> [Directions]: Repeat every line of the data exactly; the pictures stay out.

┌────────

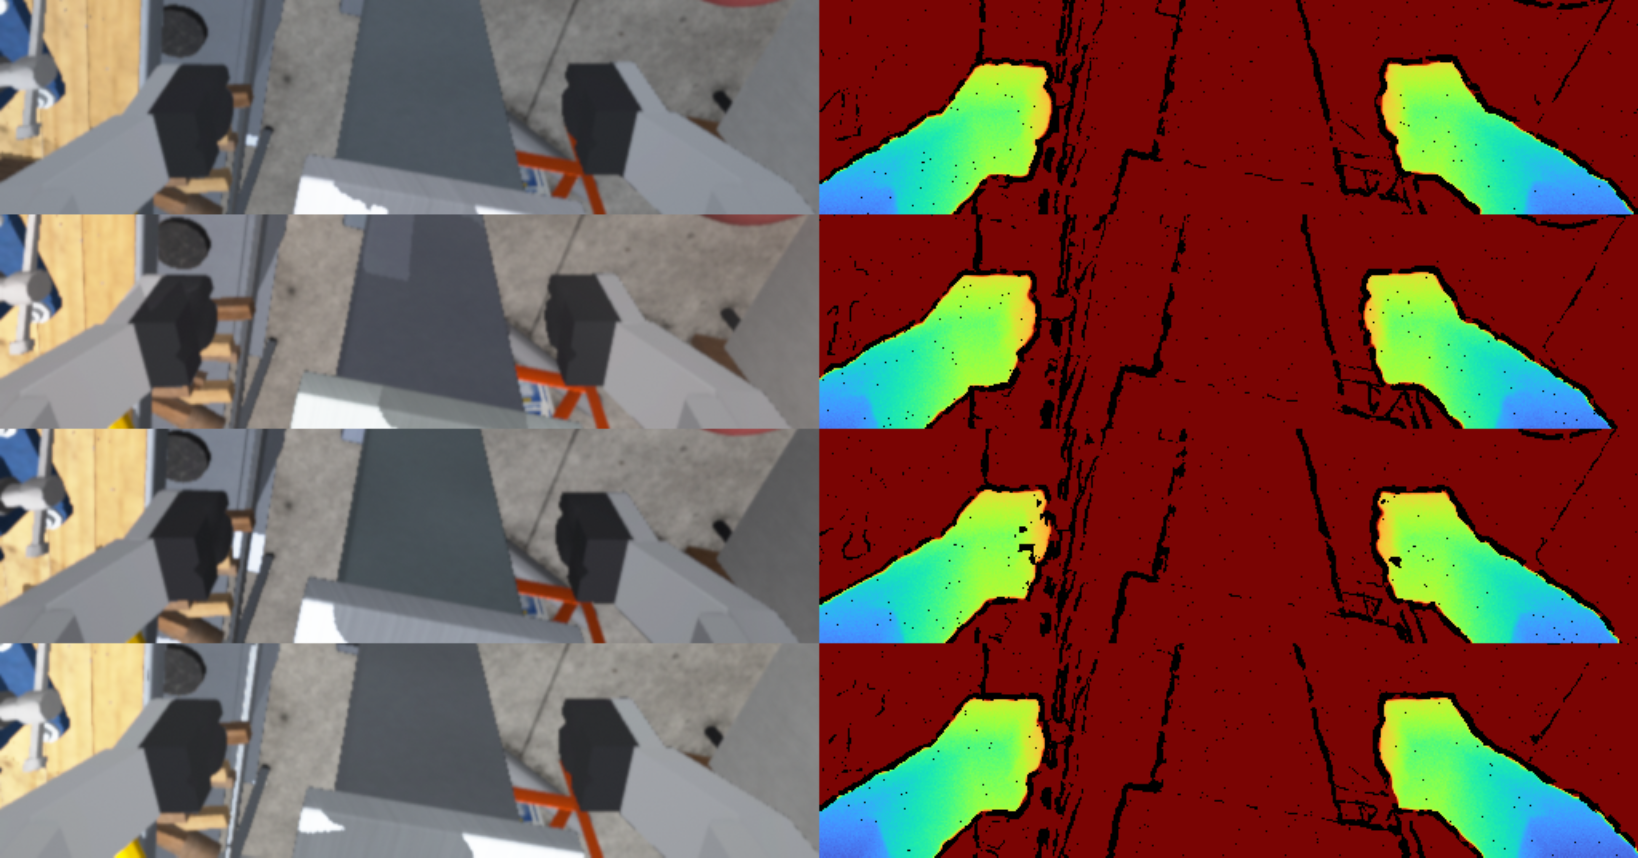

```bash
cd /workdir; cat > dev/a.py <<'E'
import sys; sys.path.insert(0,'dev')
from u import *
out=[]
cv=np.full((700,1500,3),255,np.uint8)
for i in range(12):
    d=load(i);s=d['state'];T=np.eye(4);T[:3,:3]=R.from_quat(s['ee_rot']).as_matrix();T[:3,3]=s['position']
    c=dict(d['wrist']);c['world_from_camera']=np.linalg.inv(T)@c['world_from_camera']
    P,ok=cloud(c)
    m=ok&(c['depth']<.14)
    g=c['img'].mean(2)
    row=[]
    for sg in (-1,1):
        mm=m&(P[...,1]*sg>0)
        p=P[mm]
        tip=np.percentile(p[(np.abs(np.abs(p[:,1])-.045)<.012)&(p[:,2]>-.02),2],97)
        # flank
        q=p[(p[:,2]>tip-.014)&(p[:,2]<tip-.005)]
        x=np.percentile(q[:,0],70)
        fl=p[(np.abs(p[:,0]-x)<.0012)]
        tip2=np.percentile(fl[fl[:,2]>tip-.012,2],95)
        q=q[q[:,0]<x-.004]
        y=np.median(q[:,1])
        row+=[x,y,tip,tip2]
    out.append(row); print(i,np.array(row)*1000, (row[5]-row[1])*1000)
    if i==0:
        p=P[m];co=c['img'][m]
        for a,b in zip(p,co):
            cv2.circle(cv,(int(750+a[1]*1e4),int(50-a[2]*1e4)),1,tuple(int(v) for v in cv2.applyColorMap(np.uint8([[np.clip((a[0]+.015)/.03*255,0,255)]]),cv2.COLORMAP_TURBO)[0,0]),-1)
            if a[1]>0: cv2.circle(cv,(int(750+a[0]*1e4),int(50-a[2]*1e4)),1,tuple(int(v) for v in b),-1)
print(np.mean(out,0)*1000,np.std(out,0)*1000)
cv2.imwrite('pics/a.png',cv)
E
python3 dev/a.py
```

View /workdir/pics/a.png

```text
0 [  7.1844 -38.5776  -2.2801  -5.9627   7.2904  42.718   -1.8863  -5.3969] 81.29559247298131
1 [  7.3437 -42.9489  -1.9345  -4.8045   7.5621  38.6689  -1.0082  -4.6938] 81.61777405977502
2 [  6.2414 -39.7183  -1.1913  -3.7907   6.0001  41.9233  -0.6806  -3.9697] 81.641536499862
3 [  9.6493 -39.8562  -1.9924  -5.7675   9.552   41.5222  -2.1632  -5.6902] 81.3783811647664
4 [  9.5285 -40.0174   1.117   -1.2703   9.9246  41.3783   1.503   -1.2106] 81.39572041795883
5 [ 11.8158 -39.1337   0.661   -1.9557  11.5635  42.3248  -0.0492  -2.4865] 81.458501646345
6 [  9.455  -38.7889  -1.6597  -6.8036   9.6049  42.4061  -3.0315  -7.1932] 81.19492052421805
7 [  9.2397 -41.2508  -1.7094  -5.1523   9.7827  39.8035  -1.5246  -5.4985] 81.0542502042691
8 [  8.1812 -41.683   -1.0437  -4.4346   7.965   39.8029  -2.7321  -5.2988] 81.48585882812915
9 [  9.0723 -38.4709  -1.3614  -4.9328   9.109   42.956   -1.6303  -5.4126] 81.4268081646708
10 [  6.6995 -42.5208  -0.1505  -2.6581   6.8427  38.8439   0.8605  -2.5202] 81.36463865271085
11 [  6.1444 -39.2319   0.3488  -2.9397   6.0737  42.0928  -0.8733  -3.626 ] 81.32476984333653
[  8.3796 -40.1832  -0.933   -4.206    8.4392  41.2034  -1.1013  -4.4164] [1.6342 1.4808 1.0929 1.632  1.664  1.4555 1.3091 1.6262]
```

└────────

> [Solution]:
```bash
cd /workdir; cat > dev/a.py <<'E'
import sys; sys.path.insert(0,'dev')
from u import *
out=[]
cv=np.full((700,1500,3),255,np.uint8)
for i in range(12):
    d=load(i);s=d['state'];T=np.eye(4);T[:3,:3]=R.from_quat(s['ee_rot']).as_matrix();T[:3,3]=s['position']
    c=dict(d['wrist']);c['world_from_camera']=np.linalg.inv(T)@c['world_from_camera']
    P,ok=cloud(c)
    m=ok&(c['depth']<.14)
    g=c['img'].mean(2)
    row=[]
    for sg in (-1,1):
        mm=m&(P[...,1]*sg>0)
        p=P[mm]
        tip=np.percentile(p[(np.abs(np.abs(p[:,1])-.045)<.012)&(p[:,2]>-.02),2],97)
        # flank
        q=p[(p[:,2]>tip-.014)&(p[:,2]<tip-.005)]
        x=np.percentile(q[:,0],70)
        fl=p[(np.abs(p[:,0]-x)<.0012)]
        tip2=np.percentile(fl[fl[:,2]>tip-.012,2],95)
        q=q[q[:,0]<x-.004]
        y=np.median(q[:,1])
        row+=[x,y,tip,tip2]
    out.append(row); print(i,np.array(row)*1000, (row[5]-row[1])*1000)
    if i==0:
        p=P[m];co=c['img'][m]
        for a,b in zip(p,co):
            cv2.circle(cv,(int(750+a[1]*1e4),int(50-a[2]*1e4)),1,tuple(int(v) for v in cv2.applyColorMap(np.uint8([[np.clip((a[0]+.015)/.03*255,0,255)]]),cv2.COLORMAP_TURBO)[0,0]),-1)
            if a[1]>0: cv2.circle(cv,(int(750+a[0]*1e4),int(50-a[2]*1e4)),1,tuple(int(v) for v in b),-1)
print(np.mean(out,0)*1000,np.std(out,0)*1000)
cv2.imwrite('pics/a.png',cv)
E
python3 dev/a.py
```

View /workdir/pics/a.png

```text
0 [  7.1844 -38.5776  -2.2801  -5.9627   7.2904  42.718   -1.8863  -5.3969] 81.29559247298131
1 [  7.3437 -42.9489  -1.9345  -4.8045   7.5621  38.6689  -1.0082  -4.6938] 81.61777405977502
2 [  6.2414 -39.7183  -1.1913  -3.7907   6.0001  41.9233  -0.6806  -3.9697] 81.641536499862
3 [  9.6493 -39.8562  -1.9924  -5.7675   9.552   41.5222  -2.1632  -5.6902] 81.3783811647664
4 [  9.5285 -40.0174   1.117   -1.2703   9.9246  41.3783   1.503   -1.2106] 81.39572041795883
5 [ 11.8158 -39.1337   0.661   -1.9557  11.5635  42.3248  -0.0492  -2.4865] 81.458501646345
6 [  9.455  -38.7889  -1.6597  -6.8036   9.6049  42.4061  -3.0315  -7.1932] 81.19492052421805
7 [  9.2397 -41.2508  -1.7094  -5.1523   9.7827  39.8035  -1.5246  -5.4985] 81.0542502042691
8 [  8.1812 -41.683   -1.0437  -4.4346   7.965   39.8029  -2.7321  -5.2988] 81.48585882812915
9 [  9.0723 -38.4709  -1.3614  -4.9328   9.109   42.956   -1.6303  -5.4126] 81.4268081646708
10 [  6.6995 -42.5208  -0.1505  -2.6581   6.8427  38.8439   0.8605  -2.5202] 81.36463865271085
11 [  6.1444 -39.2319   0.3488  -2.9397   6.0737  42.0928  -0.8733  -3.626 ] 81.32476984333653
[  8.3796 -40.1832  -0.933   -4.206    8.4392  41.2034  -1.1013  -4.4164] [1.6342 1.4808 1.0929 1.632  1.664  1.4555 1.3091 1.6262]
```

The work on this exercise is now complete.